Si mediante el acto de la Creación se cumple el paso de lo no manifestado a lo manifestado o, hablando en términos cosmológicos, del Caos al Cosmos; si la Creación, en toda la extensión de su objeto, se efectuó a partir de un "centro"; si, en consecuencia, todas las variedades del ser, de lo inanimado a lo viviente, sólo pueden alcanzar la existencia en un área sagrada por excelencia, entonces se aclaran maravillosamente para nosotros el simbolismo de las ciudades sagradas ("centros del mundo"), las teorías geománticas que presiden la fundación de las ciudades, las concepciones que justifican los ritos de su construcción. Al estudio de esos ritos de construcción y de las teorías que ellos implican hemos consagrado una obra anterior:* a ella remitimos al lector. Sólo recordaremos dos proposiciones importantes:
1a, toda creación repite el acto cosmogónico por excelencia: la Creación del Mundo;
2a, en consecuencia, todo lo que es fundado lo es en el Centro del Mundo (puesto que, como sabemos, la Creación misma se efectuó a partir de un centro). Entre la multitud de ejemplos que tenemos a mano elegiremos uno solo, interesante también por otras razones que volverán a traerlo en nuestra exposición. En la India, "antes de colocar una sola piedra... el astrólogo indica el punto de los cimientos que se halla encima de la serpiente que sostiene al mundo. El maestro albañil labra una estatua de madera de un árbol jadira, y la hunde en el suelo, golpeándola con un coco, exactamente en el punto designado, para fijar bien la cabeza de la serpiente". Encima de la estaca es colocada una piedra de busepadmacila). La piedra de ángulo se halla así exactamente en el "centro del mundo". Pero el acto de fundación repite a un mismo tiempo el acto cosmogónico, pues "fijar", clavar la estatua en la cabeza de la serpiente, es imitar la hazaña primordial de Soma o de Indra, cuando este último "hirió a la Serpiente en la cueva", cuando su rayo le "cortó la cabeza". La serpiente simboliza el caos, lo amorfo no manifestado. Indra encuentra a Vritra no dividida (aparvan), no despierta (abudhyam), dormida (adudhyamánam), sumida en el sueño más profundo (suskupánam), tendida (agayanam). Fulminarla y decapitarla equivale al acto de creación, con el paso de lo no manifestado a lo manifestado, de lo amorfo a lo formal. Vritra había confiscado las Aguas y las guardaba en la cavidad de las montañas. Esto quiere decir: 1°, o que Vritra era el Señor absoluto —como lo era Tiamat o cualquier otra divinidad ofidia— de todo el caos anterior a la Creación; 2°, o bien que la gran Serpiente, al guardar las Aguas para ella sola, había dejado al mundo entero asolado por la sequía. El sentido no se altera ya sea que esa confiscación ocurriera antes del acto de la Creación o después de la formación del mundo: Vritra "impide"* que el mundo se haga, o dure. Símbolo de lo no manifestado, de lo latente o de lo amorfo, Vritra representa al Caos anterior a la Creación.

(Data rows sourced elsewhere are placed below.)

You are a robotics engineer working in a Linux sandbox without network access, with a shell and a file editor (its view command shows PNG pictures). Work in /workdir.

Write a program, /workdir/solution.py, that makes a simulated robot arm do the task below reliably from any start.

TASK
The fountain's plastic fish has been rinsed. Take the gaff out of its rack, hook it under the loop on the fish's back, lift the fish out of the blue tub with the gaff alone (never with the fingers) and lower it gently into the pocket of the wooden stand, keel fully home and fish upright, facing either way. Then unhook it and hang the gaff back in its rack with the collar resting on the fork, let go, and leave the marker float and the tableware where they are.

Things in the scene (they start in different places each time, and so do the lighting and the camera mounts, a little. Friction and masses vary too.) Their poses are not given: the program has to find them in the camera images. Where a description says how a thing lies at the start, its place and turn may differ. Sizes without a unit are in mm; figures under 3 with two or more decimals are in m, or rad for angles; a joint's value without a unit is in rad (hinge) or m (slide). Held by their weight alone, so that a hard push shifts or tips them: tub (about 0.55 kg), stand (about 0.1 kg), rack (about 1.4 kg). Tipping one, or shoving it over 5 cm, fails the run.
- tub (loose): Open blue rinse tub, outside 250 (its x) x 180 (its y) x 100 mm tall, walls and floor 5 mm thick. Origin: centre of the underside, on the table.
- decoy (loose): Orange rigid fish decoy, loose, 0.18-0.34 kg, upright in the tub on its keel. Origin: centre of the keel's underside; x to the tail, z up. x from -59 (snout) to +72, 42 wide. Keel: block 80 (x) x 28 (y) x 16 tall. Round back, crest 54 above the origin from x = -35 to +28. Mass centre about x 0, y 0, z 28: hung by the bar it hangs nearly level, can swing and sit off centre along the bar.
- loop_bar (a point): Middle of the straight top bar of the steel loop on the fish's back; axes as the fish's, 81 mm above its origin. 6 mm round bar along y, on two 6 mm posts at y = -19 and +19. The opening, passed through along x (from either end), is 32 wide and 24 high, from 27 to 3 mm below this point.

En otra obra, Commentaires a la Légende du Mai-tre Manóle, hemos intentado explicar los ritos de construcciones como imitaciones del acto cosmogónico. La teoría que esos ritos implican se resume así: nada puede durar si no está "animado", si no está dotado, por un sacrificio, de un "alma"; el prototipo del rito de construcción es el sacrificio que se hizo al fundar el mundo. A decir verdad, en ciertas cosmogonías arcaicas el mundo nació por el sacrificio de un monstruo primordial, símbolo del Caos (Tiamat), por el de un macroántropo cósmico (Ymir, Pan’Ku, Purusha). Para asegurar la realidad y la duración de una construcción se repite el acto divino de la construcción ejemplar: la Creación de los mundos y del hombre. Previamente se obtiene la "realidad" del lugar mediante la consagración del terreno, es decir, por su transformación en un "centro"; luego, la validez del acto de construcción se confirma mediante la repetición del sacrificio divino. Naturalmente, la consagración del "centro" se hace en un espacio cualitativamente distinto del espacio profano. Por la paradoja del rito, todo espacio consagrado coincide con el Centro del Mundo, así como el tiempo de un ritual cualquiera coincide con el tiempo mítico del "principio". Por la repetición del acto cosmológico, el tiempo concreto, en el cual se efectúa la construcción, se proyecta en el tiempo mítico, in illo tem-pore en que se produjo la fundación del mundo. Así quedan aseguradas la realidad y la duración de una construcción, no sólo por la transformación del espacio profano en un espacio trascendente ("el Centro"), sino también por la transformación del tiempo concreto en tiempo mítico. Un ritual cualquiera, como ya tendremos ocasión de ver, se desarrolla no sólo en un espacio consagrado, es decir, esencialmente distinto del espacio profano, sino además en un "tiempo sagrado", "en aquel tiempo" (in illo tempore, ab origine), es decir, cuando el ritual fue llevado a cabo por ver primera por un dios, un antepasado o un héroe.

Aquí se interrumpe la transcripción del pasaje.